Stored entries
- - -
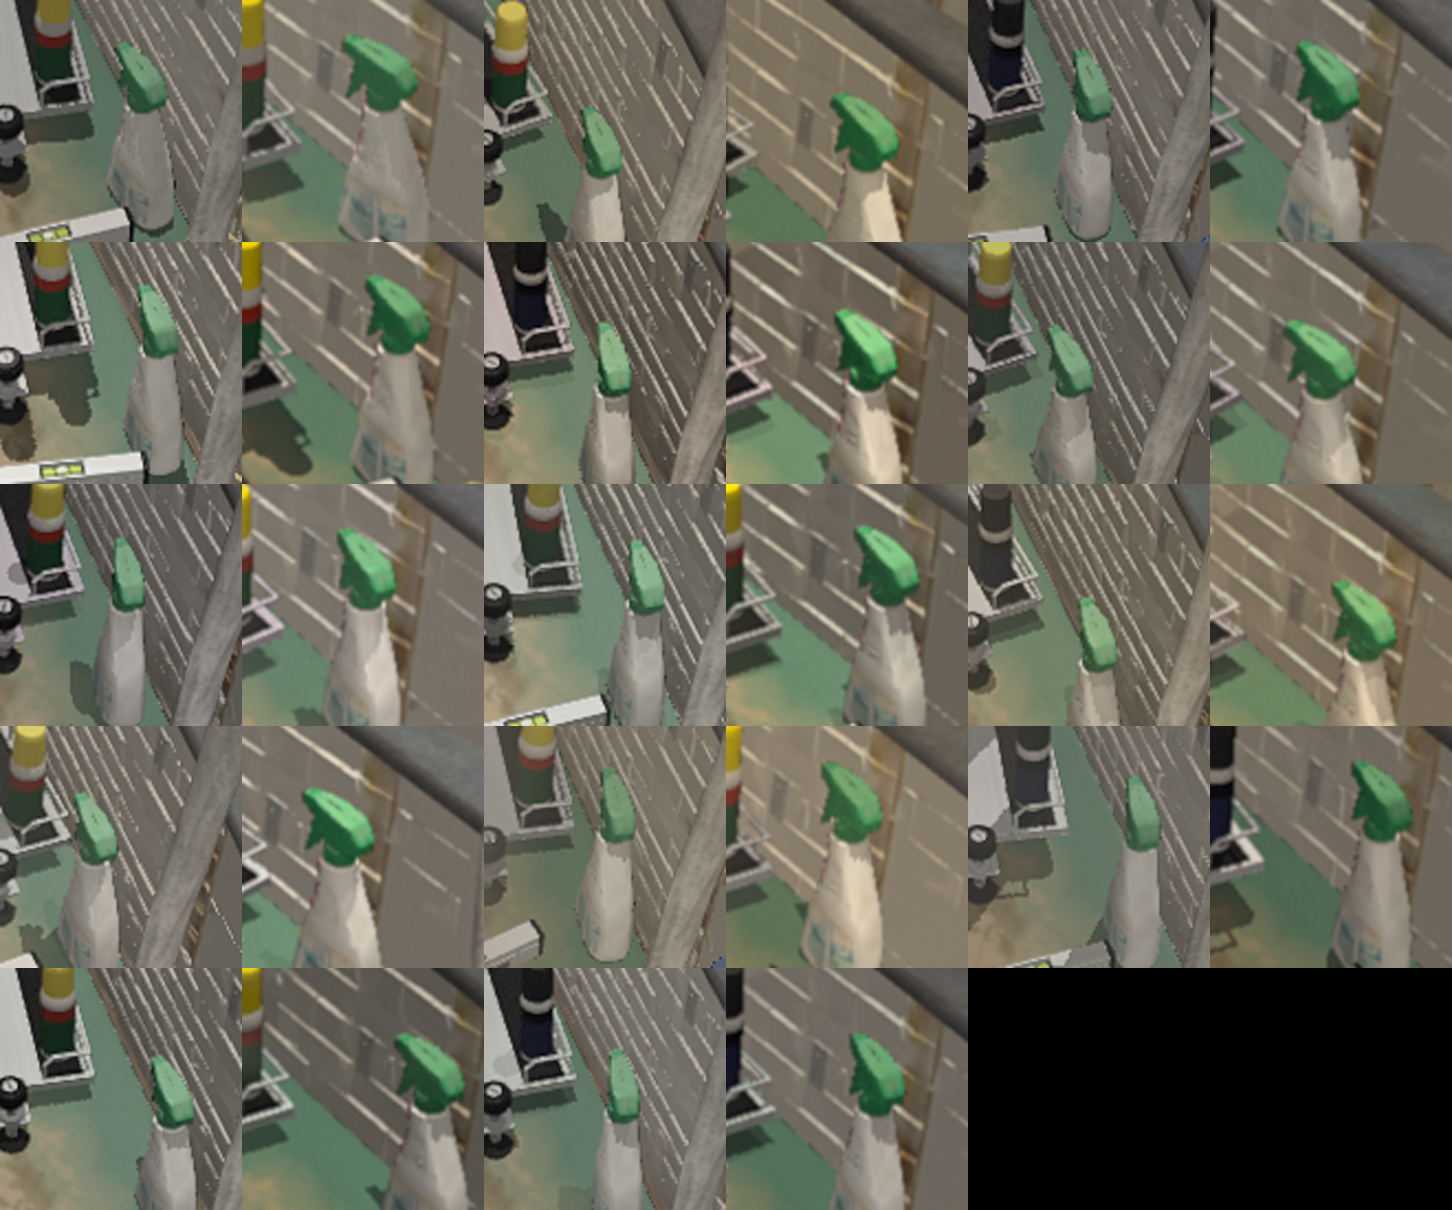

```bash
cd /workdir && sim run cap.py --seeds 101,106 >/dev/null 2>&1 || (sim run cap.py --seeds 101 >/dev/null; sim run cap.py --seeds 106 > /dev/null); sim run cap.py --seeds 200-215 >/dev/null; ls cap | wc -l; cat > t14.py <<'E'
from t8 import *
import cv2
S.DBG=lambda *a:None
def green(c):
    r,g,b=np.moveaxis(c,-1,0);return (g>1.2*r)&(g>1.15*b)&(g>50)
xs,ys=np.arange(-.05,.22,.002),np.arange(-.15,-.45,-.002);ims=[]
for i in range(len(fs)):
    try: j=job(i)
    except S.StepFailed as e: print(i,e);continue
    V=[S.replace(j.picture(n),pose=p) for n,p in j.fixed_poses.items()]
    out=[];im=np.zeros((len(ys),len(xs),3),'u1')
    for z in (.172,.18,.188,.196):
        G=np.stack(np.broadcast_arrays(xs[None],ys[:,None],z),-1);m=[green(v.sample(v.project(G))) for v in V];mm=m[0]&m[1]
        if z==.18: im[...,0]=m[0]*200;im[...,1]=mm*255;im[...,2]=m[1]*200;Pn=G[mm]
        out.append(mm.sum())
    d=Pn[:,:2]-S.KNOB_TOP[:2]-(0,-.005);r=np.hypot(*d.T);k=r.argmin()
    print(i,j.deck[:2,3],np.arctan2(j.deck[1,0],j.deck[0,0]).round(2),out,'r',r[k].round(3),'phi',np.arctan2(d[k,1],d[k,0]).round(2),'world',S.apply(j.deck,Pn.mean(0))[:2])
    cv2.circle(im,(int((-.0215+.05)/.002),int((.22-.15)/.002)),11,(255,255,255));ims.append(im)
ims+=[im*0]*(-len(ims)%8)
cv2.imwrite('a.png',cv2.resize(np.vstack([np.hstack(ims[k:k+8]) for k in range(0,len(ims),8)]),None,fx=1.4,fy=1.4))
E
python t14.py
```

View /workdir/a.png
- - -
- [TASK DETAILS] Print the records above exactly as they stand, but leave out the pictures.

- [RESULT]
```bash
cd /workdir && sim run cap.py --seeds 101,106 >/dev/null 2>&1 || (sim run cap.py --seeds 101 >/dev/null; sim run cap.py --seeds 106 > /dev/null); sim run cap.py --seeds 200-215 >/dev/null; ls cap | wc -l; cat > t14.py <<'E'
from t8 import *
import cv2
S.DBG=lambda *a:None
def green(c):
    r,g,b=np.moveaxis(c,-1,0);return (g>1.2*r)&(g>1.15*b)&(g>50)
xs,ys=np.arange(-.05,.22,.002),np.arange(-.15,-.45,-.002);ims=[]
for i in range(len(fs)):
    try: j=job(i)
    except S.StepFailed as e: print(i,e);continue
    V=[S.replace(j.picture(n),pose=p) for n,p in j.fixed_poses.items()]
    out=[];im=np.zeros((len(ys),len(xs),3),'u1')
    for z in (.172,.18,.188,.196):
        G=np.stack(np.broadcast_arrays(xs[None],ys[:,None],z),-1);m=[green(v.sample(v.project(G))) for v in V];mm=m[0]&m[1]
        if z==.18: im[...,0]=m[0]*200;im[...,1]=mm*255;im[...,2]=m[1]*200;Pn=G[mm]
        out.append(mm.sum())
    d=Pn[:,:2]-S.KNOB_TOP[:2]-(0,-.005);r=np.hypot(*d.T);k=r.argmin()
    print(i,j.deck[:2,3],np.arctan2(j.deck[1,0],j.deck[0,0]).round(2),out,'r',r[k].round(3),'phi',np.arctan2(d[k,1],d[k,0]).round(2),'world',S.apply(j.deck,Pn.mean(0))[:2])
    cv2.circle(im,(int((-.0215+.05)/.002),int((.22-.15)/.002)),11,(255,255,255));ims.append(im)
ims+=[im*0]*(-len(ims)%8)
cv2.imwrite('a.png',cv2.resize(np.vstack([np.hstack(ims[k:k+8]) for k in range(0,len(ims),8)]),None,fx=1.4,fy=1.4))
E
python t14.py
```

View /workdir/a.png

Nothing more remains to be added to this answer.